Geraint Davies Portrait Geraint Davies
- Hansard - - - Excerpts

I am grateful to the hon. Gentleman for that intervention.

The Government falsely claim that the problem is under-occupancy in the social sector. They say that that is awful, and a terrible waste. I have asked the House of Commons Library for the figures on under-occupancy rates. According to the bedroom standard, the level of under-occupancy in the social rented sector is 10.2%. In the private rented sector, it is 15.7%, and in the owner-occupied sector, it is 49%. So it is all very well for those who own their houses, who have five times the amount of under-occupancy, but people who are poor and who are in the social rented sector because the market has let them down are not allowed to have an empty room. Why should not those people be allowed an empty room? We have heard about people with disabilities and people with chronic problems, but what about normal people who just want their friends or their children to come and visit them? And who would want a one-bedroom house?

Let us look at the evolution of social housing. I was the chair of housing for the biggest local authority in London—Croydon—and chair of housing for the association representing all the boroughs across London. How does social housing work? We build two-bedroom and three-bedroom houses for families in need, who live in them with their children. Their children grow up and perhaps go to university or get married, and we end up with the couple in an under-occupied house. What happens then? They die, and we recycle those houses. It is no surprise that under-occupancy in the social sector is so low, because the sector naturally refreshes itself. Those people do not live for ever.

In Croydon, we also set up incentives involving thousands of pounds. We said to people, “Look, you’re an old lady living in a three-bedroom house. We’ll give you a few thousand pounds if you’ll go and live in a two-bedroom house. You’ll still have room for the grandchildren to come and stay, but times are tough.” And they did—[Interruption.] It is all very well the Minister saying from a sedentary position that it did not work. He has not tried that scheme. Why, instead of piloting his stupid ideas, does he not put the two models side by side and see which one works?

Instead of looking only at the savings and benefits involved, why does the Minister not also look at the costs? He should look at the costs in terms of community breakdown and family breakdown. What will his proposals do for people’s ability to get a job, for example? The Government want people to get some training, get a job and get some stability. Well, that is absolutely ridiculous. The social, economic and practical impacts of the measures are completely unthought out. The reason is that the Government do not care, and they do not care because they think that those people do not vote. Why is it that people over 60 are excluded from the list? It is because they vote. What does that say? It says, “Don’t have any children until you’re 40, because if you have them and they grow up and have to leave home, you will hit 60 at that time and you’ll be all right.” That is great, isn’t it? It is completely cynical and it stinks.

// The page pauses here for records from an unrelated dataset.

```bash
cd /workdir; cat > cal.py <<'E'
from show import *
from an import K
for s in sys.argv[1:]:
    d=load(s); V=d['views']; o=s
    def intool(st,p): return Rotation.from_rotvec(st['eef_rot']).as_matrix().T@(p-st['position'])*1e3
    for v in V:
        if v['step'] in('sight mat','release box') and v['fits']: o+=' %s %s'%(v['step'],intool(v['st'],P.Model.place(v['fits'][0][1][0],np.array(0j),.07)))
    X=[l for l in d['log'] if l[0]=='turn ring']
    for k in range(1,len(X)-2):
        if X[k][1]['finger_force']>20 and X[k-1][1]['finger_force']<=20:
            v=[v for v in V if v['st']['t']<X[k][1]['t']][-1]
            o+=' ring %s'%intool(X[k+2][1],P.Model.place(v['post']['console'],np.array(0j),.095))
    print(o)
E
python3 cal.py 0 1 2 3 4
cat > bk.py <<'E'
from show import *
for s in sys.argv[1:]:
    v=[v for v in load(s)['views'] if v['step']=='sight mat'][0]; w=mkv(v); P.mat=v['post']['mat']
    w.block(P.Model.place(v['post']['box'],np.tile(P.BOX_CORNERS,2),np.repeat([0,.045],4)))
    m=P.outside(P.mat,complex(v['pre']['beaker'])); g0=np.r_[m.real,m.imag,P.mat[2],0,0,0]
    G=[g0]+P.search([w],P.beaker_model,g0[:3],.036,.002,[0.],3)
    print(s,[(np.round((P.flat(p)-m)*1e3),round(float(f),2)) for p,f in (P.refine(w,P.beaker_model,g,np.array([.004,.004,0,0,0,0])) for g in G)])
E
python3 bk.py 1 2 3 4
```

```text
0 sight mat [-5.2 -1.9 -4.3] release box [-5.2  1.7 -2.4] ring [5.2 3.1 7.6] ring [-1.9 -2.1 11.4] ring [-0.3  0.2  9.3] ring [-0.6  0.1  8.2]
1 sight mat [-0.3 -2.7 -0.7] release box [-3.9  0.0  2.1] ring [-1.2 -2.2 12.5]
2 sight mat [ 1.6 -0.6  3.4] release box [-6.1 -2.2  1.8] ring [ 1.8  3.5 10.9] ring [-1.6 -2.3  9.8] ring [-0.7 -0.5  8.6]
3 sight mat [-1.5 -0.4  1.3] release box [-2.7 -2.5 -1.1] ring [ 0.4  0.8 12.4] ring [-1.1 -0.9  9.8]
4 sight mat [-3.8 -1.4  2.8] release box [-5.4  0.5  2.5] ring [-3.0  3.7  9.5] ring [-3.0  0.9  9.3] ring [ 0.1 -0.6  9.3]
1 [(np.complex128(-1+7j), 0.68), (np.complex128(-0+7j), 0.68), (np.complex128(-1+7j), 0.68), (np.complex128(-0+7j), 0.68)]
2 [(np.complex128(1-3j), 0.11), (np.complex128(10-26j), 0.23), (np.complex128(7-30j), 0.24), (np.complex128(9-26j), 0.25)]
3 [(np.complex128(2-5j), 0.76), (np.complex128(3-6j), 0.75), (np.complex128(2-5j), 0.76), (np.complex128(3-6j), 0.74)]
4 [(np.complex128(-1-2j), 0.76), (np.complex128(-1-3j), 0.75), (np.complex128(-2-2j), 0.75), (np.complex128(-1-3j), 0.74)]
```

What does this mean for the practical implications of managing the housing revenue account? It is claimed that all this money will be saved, but some of it allegedly saved for the Government is lost by local authorities. As I said earlier, I have run a housing revenue account, so I know what will happen. A number of people will stop paying all their rent by the margin that is being cut. If I am in the local authority with a portfolio of two or three-bedroom houses, but with hardly any one-bedroom ones, I will say to the people that are not paying all their rent, “We will evict you, but we do not have any one-bedroom houses”. They will go to the private rented sector where the rents are higher and are escalated by the pressure on the market, and that will cost me more as a manager. What is more, as more people join the private rented sector, others in that sector will pay higher rents, so it will be difficult for people to build up a deposit and buy a house. That is great as well, isn’t it? It is absolutely hopeless.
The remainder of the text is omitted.